The most special thing he got today was his hat. It is a bright orange one, and he was very protective of it. It was almost as if he didn’t want to let go of it to let the cashier scan it. Of course, I had to chuckle to myself. I have done that before when I was his age. To be so excited to get something at the store was a special and rare treat, and I want to make sure my sons feel at least a portion of how much they mean to me. And I want them to know that I support them no matter what they do, because they are intrinsically worthy of love and kindness.

This is the next generation of children to contribute as much as they can for us. He is the future of our family and passing on the Word that is entrusted to him. He and his brothers will be the ones that will need all of the strength and support they can possibly get to “keep on keeping on”.

Over and over again, we see in the Bible stories of how parents begged Jesus to help them with their children. In John 4: 46-54, there was a certain “Nobleman” whose son was sick at Capernaum. He had come to Galilee seeking Jesus out specifically to heal his dying son. It says that the son was “at the point of death”. He implored that Jesus come to his son in Capernaum and physically be near his son to keep him from dying. This man journeyed a couple of miles all for the sake of his son. You can see the terrific amount of love this man had for his son in this passage.

There is another passage concerning a man named Jairus in Luke 8:40-42,49-56. It says in vs. 41-42, “And behold there came a man named Jairus, and he was a ruler of the synagogue. And he fell down at Jesus’ feet and begged Him to come to his house, for he had an only daughter about 12 years of age, and she was dying.” This guy was a very important man. And in that time, it would have been shameful to be a ruler and beg at someone’s feet, especially if they were not of a high socioeconomic status. However, out of love for his daughter, he humbled himself before Jesus and begged Him to heal his daughter. But here is the thing. People came from this man’s house and told him that his daughter already died and therefore to give up. But Jesus, upon hearing this, told the man, “do not be afraid; only believe, and she will be made well.”
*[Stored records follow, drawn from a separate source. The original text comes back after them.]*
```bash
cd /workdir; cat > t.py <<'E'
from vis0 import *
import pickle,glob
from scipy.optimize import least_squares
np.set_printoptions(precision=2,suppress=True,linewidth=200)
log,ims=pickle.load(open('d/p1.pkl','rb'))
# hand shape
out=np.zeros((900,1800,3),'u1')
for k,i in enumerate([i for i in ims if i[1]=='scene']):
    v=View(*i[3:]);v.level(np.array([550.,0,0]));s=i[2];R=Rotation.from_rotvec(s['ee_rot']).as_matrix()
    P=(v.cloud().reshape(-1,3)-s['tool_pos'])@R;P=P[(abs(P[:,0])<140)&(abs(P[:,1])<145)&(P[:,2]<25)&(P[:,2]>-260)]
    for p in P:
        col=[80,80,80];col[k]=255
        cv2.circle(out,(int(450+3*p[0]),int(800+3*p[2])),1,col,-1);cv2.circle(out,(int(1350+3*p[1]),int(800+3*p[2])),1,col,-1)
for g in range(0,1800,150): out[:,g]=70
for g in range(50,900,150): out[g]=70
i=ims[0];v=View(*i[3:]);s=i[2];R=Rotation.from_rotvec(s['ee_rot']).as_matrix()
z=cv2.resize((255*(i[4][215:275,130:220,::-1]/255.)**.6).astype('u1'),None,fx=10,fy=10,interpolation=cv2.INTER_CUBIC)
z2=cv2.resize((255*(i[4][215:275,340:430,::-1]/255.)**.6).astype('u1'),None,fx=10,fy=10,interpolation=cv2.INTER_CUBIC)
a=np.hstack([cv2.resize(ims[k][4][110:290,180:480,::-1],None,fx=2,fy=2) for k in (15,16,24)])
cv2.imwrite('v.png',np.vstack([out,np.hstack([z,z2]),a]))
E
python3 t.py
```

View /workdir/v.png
Can you imagine your child so very sick in the hospital that he/she is on the verge of death, and you go seek out anything and everything you can to “fix” your dear sweet child? Then, just when you are at the end of the line, you have one last effort, but before you can secure that healing for your child, you get a call stating that your child has passed. I can only imagine that this man’s heart dropped at the news of his daughter, his only daughter. Imagine how this man must have felt. All of the blood must have drained from his face causing him to go pale and nearly pass out in front of this crowd of people surrounding him and Jesus, watching to see what Jesus does. Then Jesus said not to fear. I believe that Jesus told him also the equivalent of saying, “It’s gonna be okay. I’m with you.”
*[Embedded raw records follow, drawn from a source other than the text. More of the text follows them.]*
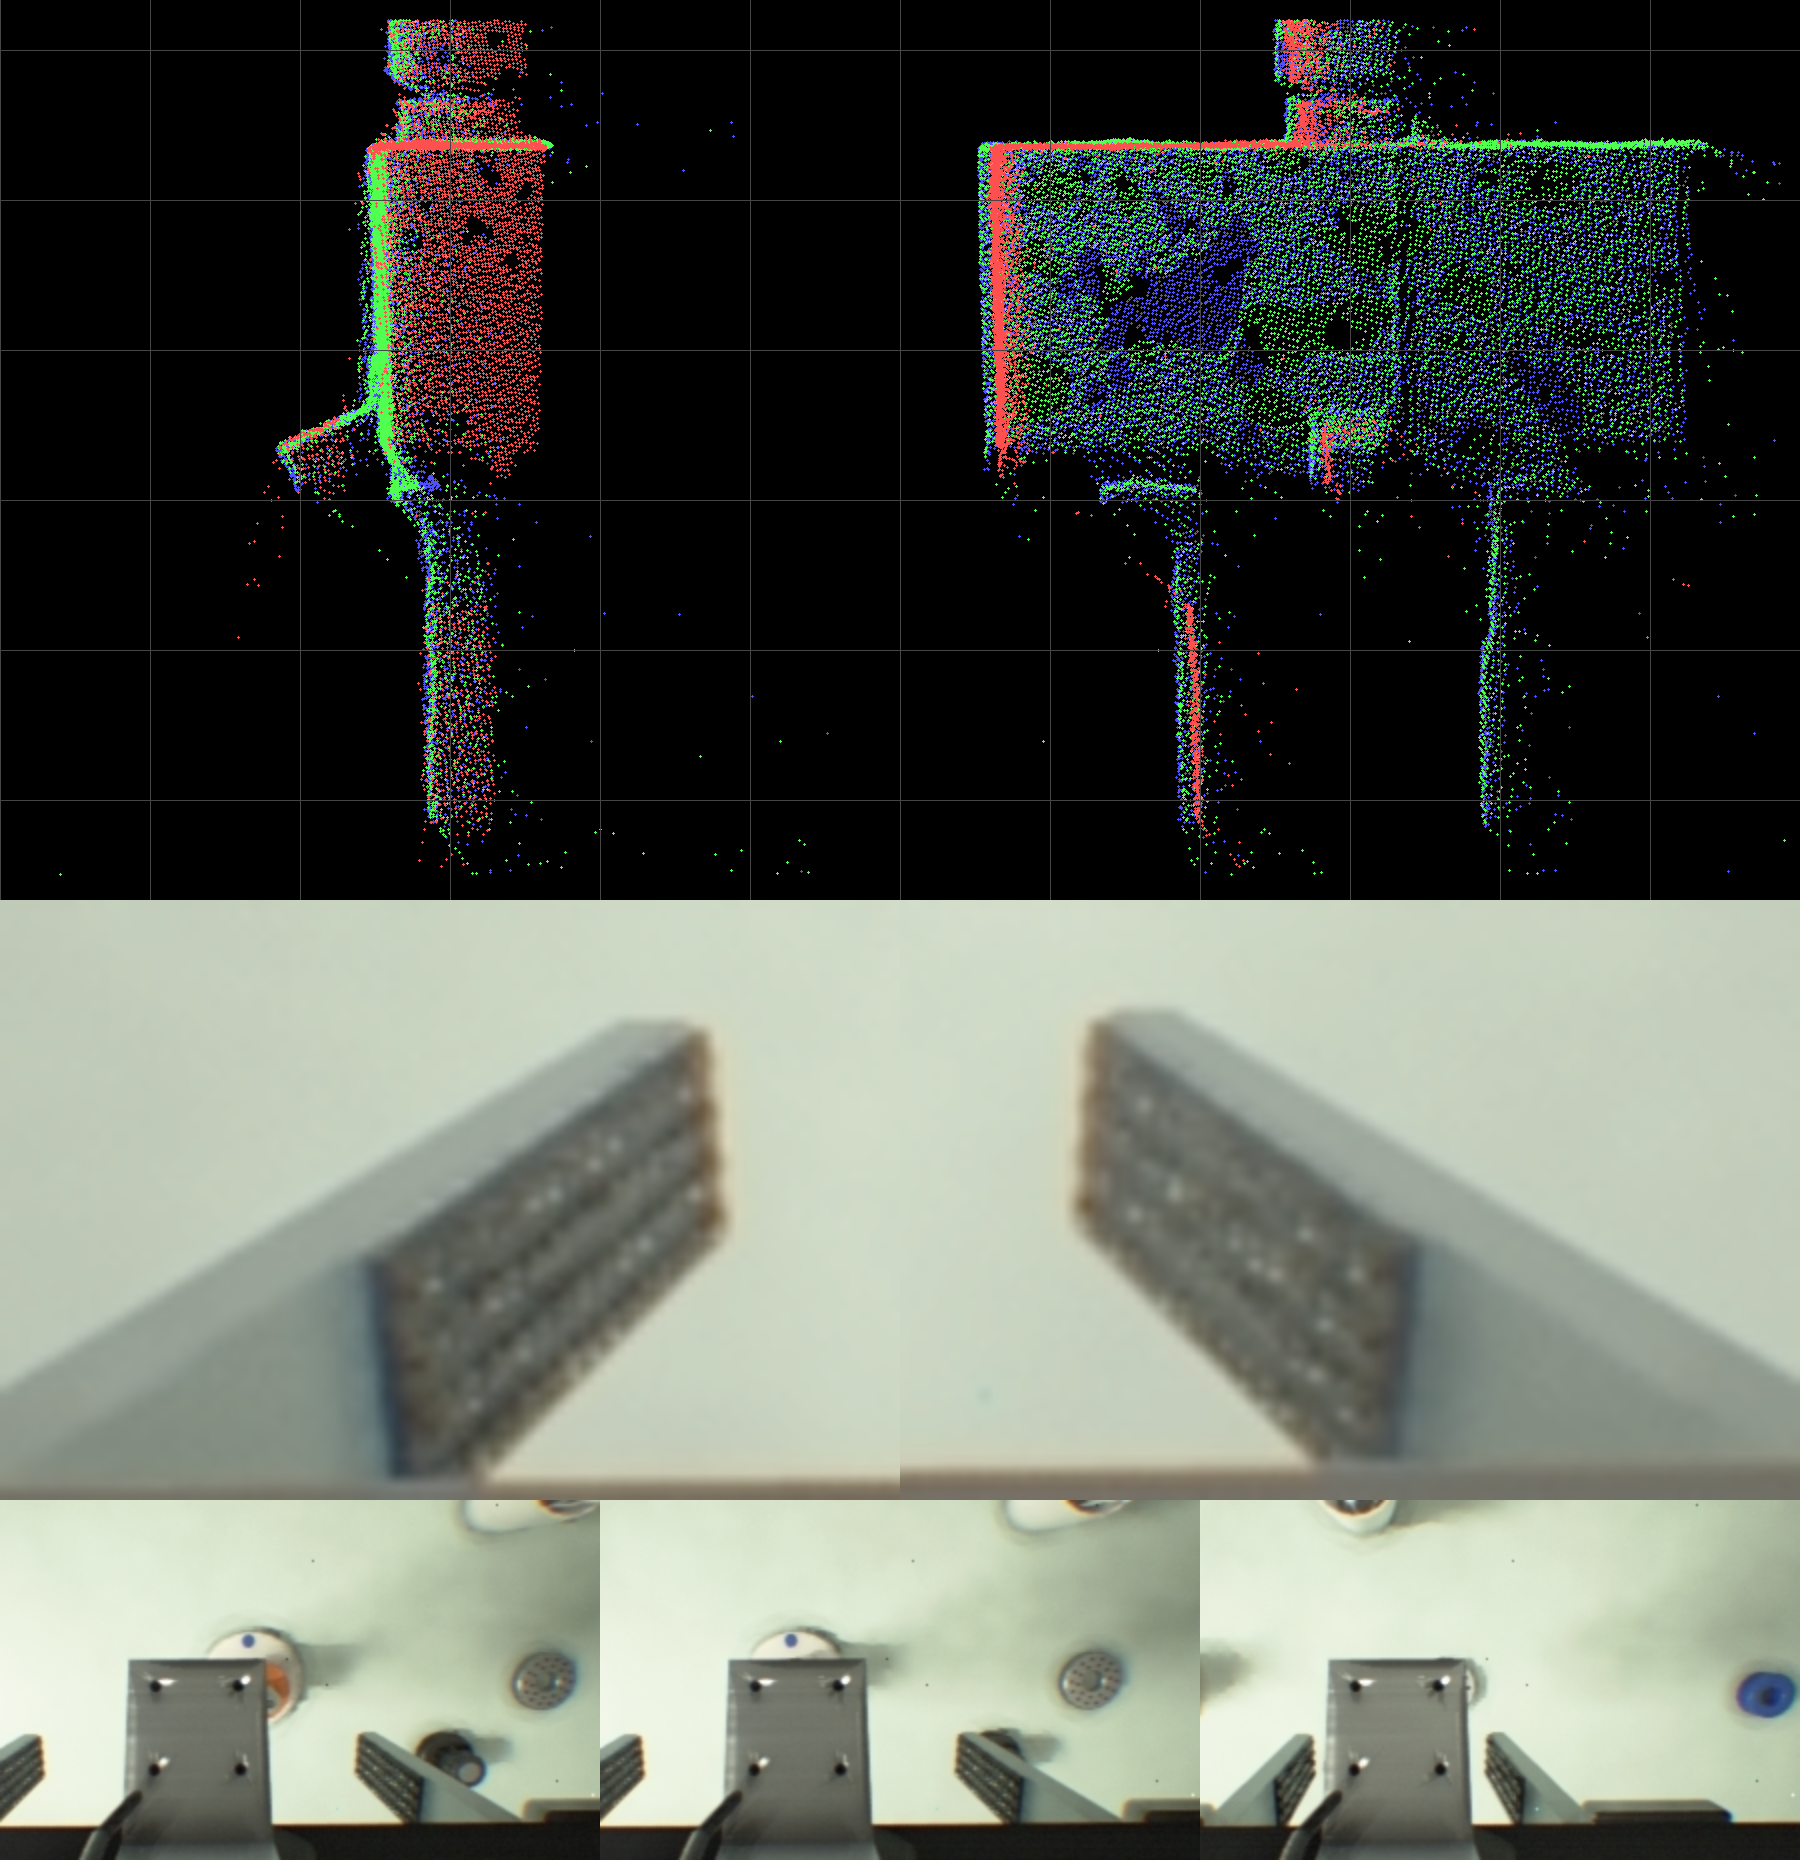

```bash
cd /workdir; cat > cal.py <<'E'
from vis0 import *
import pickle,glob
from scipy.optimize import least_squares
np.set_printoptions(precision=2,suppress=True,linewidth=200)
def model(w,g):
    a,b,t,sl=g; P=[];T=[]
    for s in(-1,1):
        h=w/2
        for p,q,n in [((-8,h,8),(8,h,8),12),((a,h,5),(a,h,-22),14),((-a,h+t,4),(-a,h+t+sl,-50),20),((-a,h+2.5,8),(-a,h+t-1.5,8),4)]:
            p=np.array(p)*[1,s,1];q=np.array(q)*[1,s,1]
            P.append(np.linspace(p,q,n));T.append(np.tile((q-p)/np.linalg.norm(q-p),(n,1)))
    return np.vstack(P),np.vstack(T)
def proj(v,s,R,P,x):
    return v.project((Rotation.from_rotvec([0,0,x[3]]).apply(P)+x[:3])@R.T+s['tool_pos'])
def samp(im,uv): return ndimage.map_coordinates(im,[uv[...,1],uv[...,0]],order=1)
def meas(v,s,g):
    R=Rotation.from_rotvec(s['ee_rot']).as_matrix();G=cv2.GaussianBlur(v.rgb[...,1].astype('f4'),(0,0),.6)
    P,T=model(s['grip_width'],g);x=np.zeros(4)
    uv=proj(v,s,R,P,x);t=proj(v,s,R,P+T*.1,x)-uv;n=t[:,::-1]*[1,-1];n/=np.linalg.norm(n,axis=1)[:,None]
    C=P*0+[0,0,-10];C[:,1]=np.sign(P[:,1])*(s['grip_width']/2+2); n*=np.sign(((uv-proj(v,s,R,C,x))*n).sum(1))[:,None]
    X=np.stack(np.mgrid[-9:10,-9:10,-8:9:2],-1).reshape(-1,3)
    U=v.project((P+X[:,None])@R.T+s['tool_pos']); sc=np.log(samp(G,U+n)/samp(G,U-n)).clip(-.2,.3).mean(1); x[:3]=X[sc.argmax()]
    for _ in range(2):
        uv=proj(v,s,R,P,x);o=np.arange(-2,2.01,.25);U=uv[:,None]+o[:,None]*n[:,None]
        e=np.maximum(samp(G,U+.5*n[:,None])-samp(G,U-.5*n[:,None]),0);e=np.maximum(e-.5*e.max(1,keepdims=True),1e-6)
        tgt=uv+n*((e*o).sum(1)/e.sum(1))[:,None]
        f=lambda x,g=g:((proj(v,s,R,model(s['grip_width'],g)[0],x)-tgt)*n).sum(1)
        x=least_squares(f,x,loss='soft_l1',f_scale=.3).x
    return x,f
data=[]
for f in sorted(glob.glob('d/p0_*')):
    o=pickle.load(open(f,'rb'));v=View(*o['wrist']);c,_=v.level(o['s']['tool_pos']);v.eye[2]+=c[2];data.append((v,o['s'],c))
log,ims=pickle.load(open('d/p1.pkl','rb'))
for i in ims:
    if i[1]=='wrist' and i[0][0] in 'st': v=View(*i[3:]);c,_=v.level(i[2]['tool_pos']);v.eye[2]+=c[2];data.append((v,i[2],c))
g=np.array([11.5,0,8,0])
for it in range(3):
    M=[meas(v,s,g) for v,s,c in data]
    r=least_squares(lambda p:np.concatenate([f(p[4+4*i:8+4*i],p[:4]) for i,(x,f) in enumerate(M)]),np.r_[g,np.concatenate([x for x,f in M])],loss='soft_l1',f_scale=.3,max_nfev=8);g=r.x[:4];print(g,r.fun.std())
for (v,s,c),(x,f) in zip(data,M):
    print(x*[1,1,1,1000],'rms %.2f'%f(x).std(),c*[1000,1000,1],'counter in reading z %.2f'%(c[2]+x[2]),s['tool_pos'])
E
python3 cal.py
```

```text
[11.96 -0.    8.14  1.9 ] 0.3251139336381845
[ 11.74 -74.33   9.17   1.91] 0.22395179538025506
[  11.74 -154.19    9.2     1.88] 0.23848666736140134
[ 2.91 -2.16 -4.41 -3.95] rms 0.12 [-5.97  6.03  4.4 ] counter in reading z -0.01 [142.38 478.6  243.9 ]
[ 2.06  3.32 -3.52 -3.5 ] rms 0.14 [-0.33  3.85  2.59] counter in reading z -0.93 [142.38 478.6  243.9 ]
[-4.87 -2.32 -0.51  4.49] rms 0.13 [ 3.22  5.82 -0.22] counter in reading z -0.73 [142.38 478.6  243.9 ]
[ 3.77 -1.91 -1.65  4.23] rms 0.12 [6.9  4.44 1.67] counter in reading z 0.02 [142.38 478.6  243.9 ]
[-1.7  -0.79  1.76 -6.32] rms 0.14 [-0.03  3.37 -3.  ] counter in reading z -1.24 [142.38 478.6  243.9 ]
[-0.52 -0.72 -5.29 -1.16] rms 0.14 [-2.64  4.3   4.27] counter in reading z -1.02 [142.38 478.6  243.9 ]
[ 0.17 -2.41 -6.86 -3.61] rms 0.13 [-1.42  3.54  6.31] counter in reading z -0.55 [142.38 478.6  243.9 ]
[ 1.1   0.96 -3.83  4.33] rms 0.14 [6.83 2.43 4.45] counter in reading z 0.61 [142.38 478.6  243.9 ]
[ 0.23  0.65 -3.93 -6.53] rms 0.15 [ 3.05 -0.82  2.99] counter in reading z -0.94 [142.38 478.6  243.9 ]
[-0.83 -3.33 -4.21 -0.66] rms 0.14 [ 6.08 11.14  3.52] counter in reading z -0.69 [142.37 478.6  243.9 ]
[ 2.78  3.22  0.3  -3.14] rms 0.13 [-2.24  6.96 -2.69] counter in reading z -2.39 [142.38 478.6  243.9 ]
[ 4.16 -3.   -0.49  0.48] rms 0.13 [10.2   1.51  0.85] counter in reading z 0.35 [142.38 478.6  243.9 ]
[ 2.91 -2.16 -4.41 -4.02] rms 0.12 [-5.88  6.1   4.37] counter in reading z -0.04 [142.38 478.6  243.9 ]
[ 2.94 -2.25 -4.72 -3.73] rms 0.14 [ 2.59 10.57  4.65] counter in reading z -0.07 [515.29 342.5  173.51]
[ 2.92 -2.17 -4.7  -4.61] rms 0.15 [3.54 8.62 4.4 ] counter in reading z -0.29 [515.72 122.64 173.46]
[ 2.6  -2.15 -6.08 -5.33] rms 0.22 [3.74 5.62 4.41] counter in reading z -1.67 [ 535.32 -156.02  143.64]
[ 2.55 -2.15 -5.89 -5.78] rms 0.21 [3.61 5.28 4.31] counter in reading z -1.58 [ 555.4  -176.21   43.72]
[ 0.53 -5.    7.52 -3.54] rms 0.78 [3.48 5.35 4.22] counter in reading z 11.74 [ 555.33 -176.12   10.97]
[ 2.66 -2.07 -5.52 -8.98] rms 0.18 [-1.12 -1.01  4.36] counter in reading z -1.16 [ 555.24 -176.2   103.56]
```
What I am trying to show is that parents have a love for their children that is stronger than love for a neighbor or friend or even another family member. They are ours. And just like we love our children with everything that we have, the Father loves us and cherishes us. But unlike us, the Father is able to be everywhere at all times. He is with us always. He supports us without limit. The way that I look at my son, which is with a love stronger than I thought I could have ever experienced before having my own child, is just a small portion of what the Father has for us.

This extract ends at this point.